It's been nearly three months since the Oakland Ghost Ship fire took the lives of 36 people, leaving behind a massive void in the Bay Area's underground music scene.
It makes sense, then, that the shows and fundraisers to honor the victims (of which there have been many) tend to include impressively diverse, genre-crossing lineups. Elegy For Ghost Ship: An Evening of Music In Remembrance, taking place this Thursday, Feb. 23, at San Francisco's beautiful Grace Cathedral, is no exception. Organized by Gabriel Connor (a friend of fire victim Cash Askew), and the Reverend Megan Rohrer (who, like Askew, is trans), the event offers an inclusive space to those affected by the fire.
"After losing a good friend in the fire and being with many other grieving friends, I felt compelled to seek out the mercy of a sacred space where all could grieve, heal, and raise up visions," Connor writes in an email. "Grace Cathedral has a universal appeal among Bay Area residents. The Cathedral also enjoys a history as a beacon for LGBT rights. The architecture and acoustics alone evoke profound feelings that carry beyond the Christian tradition." He noted that several other event organizers as well as performers had lost loved ones in the fire.

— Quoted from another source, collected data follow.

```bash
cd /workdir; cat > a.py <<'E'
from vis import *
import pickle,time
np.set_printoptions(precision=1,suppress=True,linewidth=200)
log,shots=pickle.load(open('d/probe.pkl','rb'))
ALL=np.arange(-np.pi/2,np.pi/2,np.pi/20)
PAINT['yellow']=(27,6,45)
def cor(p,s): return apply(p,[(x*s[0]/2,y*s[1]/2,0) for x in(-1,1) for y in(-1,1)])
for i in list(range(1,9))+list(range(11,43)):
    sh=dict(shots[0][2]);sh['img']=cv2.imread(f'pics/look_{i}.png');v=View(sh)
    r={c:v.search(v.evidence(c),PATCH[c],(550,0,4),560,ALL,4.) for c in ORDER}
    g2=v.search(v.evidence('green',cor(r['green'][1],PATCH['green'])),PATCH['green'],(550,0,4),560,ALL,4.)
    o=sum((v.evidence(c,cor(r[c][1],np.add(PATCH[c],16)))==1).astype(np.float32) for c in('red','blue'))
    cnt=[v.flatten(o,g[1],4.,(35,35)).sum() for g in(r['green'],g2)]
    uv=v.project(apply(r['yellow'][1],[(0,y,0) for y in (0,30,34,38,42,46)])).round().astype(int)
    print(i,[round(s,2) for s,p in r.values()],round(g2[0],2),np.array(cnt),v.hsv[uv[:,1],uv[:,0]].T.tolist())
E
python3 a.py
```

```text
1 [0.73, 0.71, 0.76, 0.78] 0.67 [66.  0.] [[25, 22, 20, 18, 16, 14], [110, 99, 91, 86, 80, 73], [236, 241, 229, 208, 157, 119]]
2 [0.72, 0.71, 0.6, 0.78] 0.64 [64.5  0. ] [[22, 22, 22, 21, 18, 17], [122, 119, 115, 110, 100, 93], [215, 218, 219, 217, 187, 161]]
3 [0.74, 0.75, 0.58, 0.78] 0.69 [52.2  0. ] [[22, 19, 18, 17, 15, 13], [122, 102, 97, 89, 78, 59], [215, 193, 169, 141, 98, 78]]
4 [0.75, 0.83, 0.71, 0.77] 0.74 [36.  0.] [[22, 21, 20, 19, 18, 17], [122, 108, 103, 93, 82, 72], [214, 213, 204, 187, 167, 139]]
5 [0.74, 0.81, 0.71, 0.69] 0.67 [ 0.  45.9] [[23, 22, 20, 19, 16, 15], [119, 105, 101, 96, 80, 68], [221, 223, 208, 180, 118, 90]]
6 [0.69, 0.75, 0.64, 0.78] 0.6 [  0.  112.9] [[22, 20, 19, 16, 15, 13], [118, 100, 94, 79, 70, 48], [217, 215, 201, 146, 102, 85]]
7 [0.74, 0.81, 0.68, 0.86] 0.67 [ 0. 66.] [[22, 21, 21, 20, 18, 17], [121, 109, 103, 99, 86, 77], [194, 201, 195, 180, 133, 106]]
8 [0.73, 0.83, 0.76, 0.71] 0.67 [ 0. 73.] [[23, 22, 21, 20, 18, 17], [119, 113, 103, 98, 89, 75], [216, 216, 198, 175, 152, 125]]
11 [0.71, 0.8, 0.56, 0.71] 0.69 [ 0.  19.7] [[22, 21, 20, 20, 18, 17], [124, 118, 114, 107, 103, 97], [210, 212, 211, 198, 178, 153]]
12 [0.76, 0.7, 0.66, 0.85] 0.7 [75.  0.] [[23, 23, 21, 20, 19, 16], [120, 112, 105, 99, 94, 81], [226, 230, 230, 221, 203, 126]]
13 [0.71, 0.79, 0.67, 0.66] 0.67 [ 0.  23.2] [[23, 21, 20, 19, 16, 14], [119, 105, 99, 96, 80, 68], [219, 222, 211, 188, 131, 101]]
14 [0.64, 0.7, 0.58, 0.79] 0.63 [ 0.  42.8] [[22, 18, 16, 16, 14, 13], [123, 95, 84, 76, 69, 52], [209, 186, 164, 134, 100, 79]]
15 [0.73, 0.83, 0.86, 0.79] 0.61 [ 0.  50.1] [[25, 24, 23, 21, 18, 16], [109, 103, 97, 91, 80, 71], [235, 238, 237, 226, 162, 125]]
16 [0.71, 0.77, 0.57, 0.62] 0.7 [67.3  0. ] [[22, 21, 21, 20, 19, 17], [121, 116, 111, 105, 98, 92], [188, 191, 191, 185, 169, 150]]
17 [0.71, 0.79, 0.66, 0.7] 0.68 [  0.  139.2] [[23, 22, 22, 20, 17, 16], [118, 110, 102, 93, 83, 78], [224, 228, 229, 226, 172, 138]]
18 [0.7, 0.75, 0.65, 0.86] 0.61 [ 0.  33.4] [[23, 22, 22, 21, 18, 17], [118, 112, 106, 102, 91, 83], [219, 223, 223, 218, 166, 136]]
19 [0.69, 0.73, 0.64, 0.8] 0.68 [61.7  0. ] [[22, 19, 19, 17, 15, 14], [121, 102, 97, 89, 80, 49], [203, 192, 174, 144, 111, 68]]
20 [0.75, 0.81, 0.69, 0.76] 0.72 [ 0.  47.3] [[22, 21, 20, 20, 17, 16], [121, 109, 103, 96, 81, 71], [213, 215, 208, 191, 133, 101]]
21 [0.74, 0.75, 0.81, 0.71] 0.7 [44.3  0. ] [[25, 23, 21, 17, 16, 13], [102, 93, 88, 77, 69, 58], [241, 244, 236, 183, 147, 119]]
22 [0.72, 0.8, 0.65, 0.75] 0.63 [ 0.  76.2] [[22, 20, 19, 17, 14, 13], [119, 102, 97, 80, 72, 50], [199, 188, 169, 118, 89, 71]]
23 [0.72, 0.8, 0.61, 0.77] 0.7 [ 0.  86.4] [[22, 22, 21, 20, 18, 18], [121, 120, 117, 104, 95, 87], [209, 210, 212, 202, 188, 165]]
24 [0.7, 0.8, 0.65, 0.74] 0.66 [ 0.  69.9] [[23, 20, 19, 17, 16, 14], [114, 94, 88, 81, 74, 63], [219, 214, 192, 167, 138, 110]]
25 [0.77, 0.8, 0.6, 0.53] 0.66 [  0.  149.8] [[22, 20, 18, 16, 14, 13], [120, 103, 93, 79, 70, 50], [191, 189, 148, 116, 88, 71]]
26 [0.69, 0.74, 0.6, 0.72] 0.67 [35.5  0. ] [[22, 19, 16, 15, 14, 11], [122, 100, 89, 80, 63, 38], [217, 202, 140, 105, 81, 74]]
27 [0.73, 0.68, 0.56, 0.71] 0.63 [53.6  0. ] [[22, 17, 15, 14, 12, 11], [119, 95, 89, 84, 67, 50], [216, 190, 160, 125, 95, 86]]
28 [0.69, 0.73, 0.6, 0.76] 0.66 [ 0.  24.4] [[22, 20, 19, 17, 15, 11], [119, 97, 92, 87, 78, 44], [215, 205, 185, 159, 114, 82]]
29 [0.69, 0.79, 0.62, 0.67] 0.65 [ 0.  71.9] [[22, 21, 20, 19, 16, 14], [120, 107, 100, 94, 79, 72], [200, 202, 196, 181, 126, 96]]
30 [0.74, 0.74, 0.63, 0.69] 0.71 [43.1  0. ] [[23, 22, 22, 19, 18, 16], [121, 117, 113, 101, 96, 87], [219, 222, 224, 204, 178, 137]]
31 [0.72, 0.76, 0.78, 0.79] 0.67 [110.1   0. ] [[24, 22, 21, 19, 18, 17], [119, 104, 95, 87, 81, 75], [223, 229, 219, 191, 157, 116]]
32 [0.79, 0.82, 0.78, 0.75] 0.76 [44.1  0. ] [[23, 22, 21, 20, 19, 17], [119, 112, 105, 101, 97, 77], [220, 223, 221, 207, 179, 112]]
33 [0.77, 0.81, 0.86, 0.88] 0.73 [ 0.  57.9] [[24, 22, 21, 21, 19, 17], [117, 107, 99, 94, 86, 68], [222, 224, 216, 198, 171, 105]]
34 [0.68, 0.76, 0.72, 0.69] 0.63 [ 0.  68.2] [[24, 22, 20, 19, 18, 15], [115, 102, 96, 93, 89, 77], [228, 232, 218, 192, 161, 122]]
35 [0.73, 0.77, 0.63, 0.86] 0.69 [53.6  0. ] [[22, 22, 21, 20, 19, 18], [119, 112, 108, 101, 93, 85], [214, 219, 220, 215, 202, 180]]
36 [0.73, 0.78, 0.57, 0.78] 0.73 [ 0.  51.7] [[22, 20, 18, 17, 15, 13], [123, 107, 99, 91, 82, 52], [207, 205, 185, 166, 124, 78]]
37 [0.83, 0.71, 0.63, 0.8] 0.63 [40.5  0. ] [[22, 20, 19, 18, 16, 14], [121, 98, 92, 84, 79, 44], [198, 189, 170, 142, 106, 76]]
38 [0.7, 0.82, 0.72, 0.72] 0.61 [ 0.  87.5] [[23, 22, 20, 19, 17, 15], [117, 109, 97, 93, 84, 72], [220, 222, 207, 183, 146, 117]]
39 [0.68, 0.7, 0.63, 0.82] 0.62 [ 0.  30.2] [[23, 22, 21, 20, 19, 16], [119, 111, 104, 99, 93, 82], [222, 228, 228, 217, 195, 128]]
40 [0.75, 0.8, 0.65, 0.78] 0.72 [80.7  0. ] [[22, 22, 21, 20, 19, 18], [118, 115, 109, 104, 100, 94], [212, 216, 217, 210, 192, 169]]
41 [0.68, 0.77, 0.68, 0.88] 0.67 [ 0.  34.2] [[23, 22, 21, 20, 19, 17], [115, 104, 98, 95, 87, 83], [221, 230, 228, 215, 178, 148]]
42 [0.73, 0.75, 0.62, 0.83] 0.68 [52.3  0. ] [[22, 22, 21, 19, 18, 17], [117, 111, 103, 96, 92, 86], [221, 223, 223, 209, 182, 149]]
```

The bill of performers currently includes acclaimed throat-singer Enrique Ugalde (aka Soriah); Nethorthot Luku of Earth Child (performing the Japanese art of Butoh); Katabik (a label/music collective playing "estoeric ambient sounds"); the S.P.A.Z. collective (ambient electronica); violinist Maki Ishii Sowash and cellist Victoria Ehrlich of the San Francisco Opera orchestra; Jealous (hypnotic bass guitarist and songwriter Mark Treise); Oakland post-punk band The World; experimental music from Aja Archuleta a.k.a. Piano Rain; Jason Cool on sitar; Singers of the Street (a choir of people who are/have been homeless); readings from Reverends Lyle Beckman and Megan Rohrer, and more.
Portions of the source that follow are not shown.